Prime Minister, the Most Hon. Portia Simpson Miller, has urged regional leaders to give serious consideration to the development of an integrated strategy to better address the effects of climate change.

Mrs. Simpson Miller made the call on January 28, during her presentation at the first plenary session of the Second Summit of the Community of Latin American and Caribbean States (CELAC), being held at PABEXPO in Havana, Cuba from January 28 to 29.

The Prime Minister told her Caribbean and Latin American counterparts that climate change is not a problem for tomorrow, but instead requires immediate attention, “based on the principle of common, but differentiated responsibility.”

“Climate change is not a scientific theory, which may occur in the future. Climate change is here and we face it now. It poses clear and present danger to our continued development and threatens to erode our hard won socio-economic gains,” she argued.

Mrs. Simpson Miller pointed out that weather activity in sections of the Eastern Caribbean in December 2013 was a prime example of the impact the phenomenon can have on small economies, noting that governments were forced to divert scarce resources to deal with emergency works.

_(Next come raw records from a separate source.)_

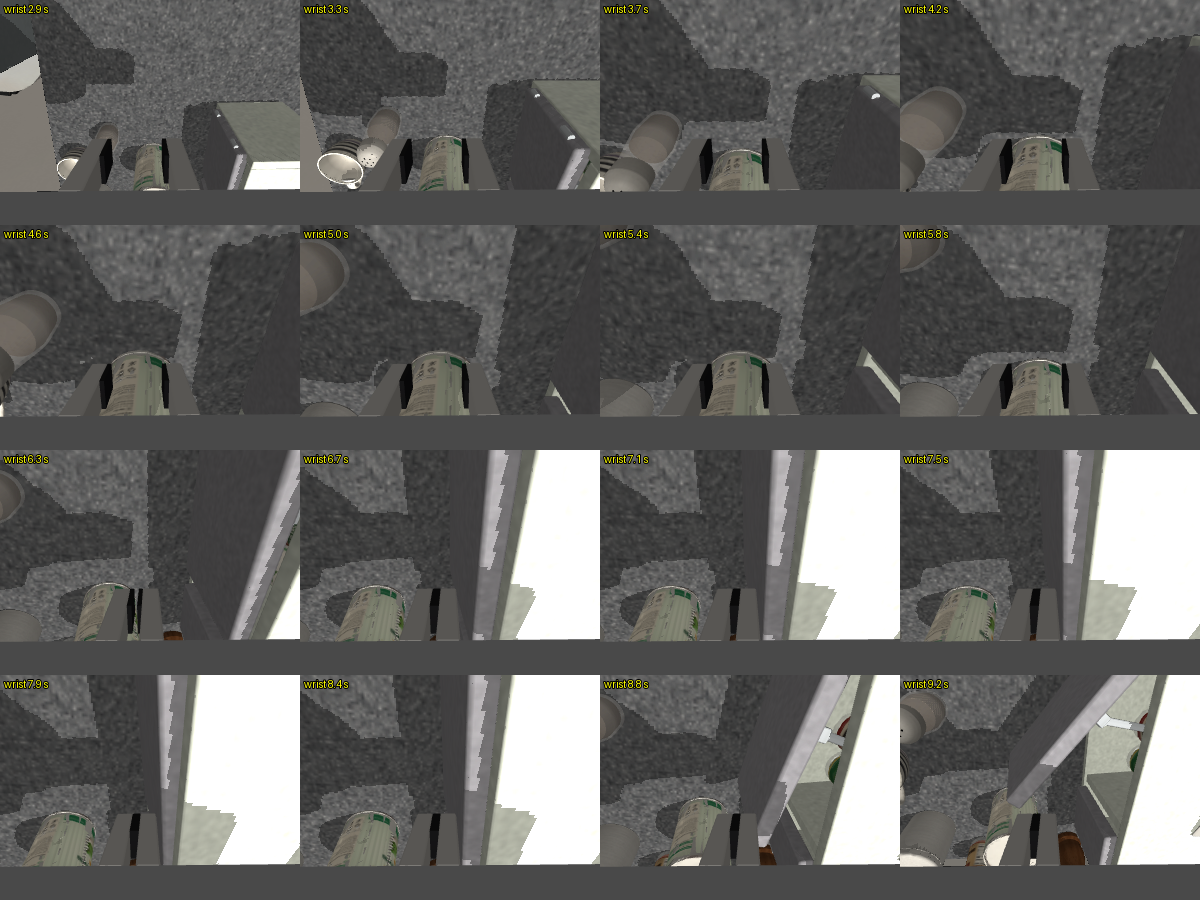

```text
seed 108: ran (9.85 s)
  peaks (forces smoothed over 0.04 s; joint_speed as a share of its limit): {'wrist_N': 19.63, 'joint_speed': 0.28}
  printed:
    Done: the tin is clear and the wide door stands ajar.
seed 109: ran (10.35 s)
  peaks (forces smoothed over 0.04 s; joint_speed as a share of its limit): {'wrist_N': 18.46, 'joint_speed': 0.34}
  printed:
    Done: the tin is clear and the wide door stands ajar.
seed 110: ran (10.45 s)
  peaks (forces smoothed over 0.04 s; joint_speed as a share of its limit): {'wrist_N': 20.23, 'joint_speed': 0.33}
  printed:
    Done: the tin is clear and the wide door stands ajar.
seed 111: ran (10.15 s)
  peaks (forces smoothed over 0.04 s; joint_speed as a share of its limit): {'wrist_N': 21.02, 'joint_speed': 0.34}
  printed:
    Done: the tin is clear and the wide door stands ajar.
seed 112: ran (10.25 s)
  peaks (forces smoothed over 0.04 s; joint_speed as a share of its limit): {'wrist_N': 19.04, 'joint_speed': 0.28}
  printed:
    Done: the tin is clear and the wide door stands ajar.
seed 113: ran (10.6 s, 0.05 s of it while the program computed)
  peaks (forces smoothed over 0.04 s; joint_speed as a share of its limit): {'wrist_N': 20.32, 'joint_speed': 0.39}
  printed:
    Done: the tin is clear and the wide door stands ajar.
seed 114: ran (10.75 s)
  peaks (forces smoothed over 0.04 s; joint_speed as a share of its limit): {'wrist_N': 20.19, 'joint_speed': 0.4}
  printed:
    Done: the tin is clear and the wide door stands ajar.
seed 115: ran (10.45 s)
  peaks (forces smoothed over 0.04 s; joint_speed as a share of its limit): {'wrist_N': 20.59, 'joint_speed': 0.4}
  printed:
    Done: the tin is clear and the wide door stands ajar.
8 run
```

Highlighting Jamaica’s work in the area of climate change mitigation, she informed that the country took the initiative in 2012 to establish a Ministry of Climate Change.

She added that the Ministry’s focus is to oversee policies and programmes to alleviate the devastating effects of the phenomenon and to develop adaptation and mitigation strategies for Jamaica’s vulnerable areas.

“We must never underestimate the potentially irreversible damage which a natural disaster can wreak on a small economy, even after pursuing sustained and responsible economic management policies,” the Prime Minister said.

The CELAC Summit is the largest political event to be hosted by Cuba in decades, attracting Heads of State and Government from all 33 member nations. The leaders are exploring issues of intra-regional trade, sustainable development, science and technology, climate change, natural disasters, transportation, and social development, among other issues.

The forum is being held under the theme: ‘The struggle against hunger, poverty and the inequalities in Latin America and the Caribbean’.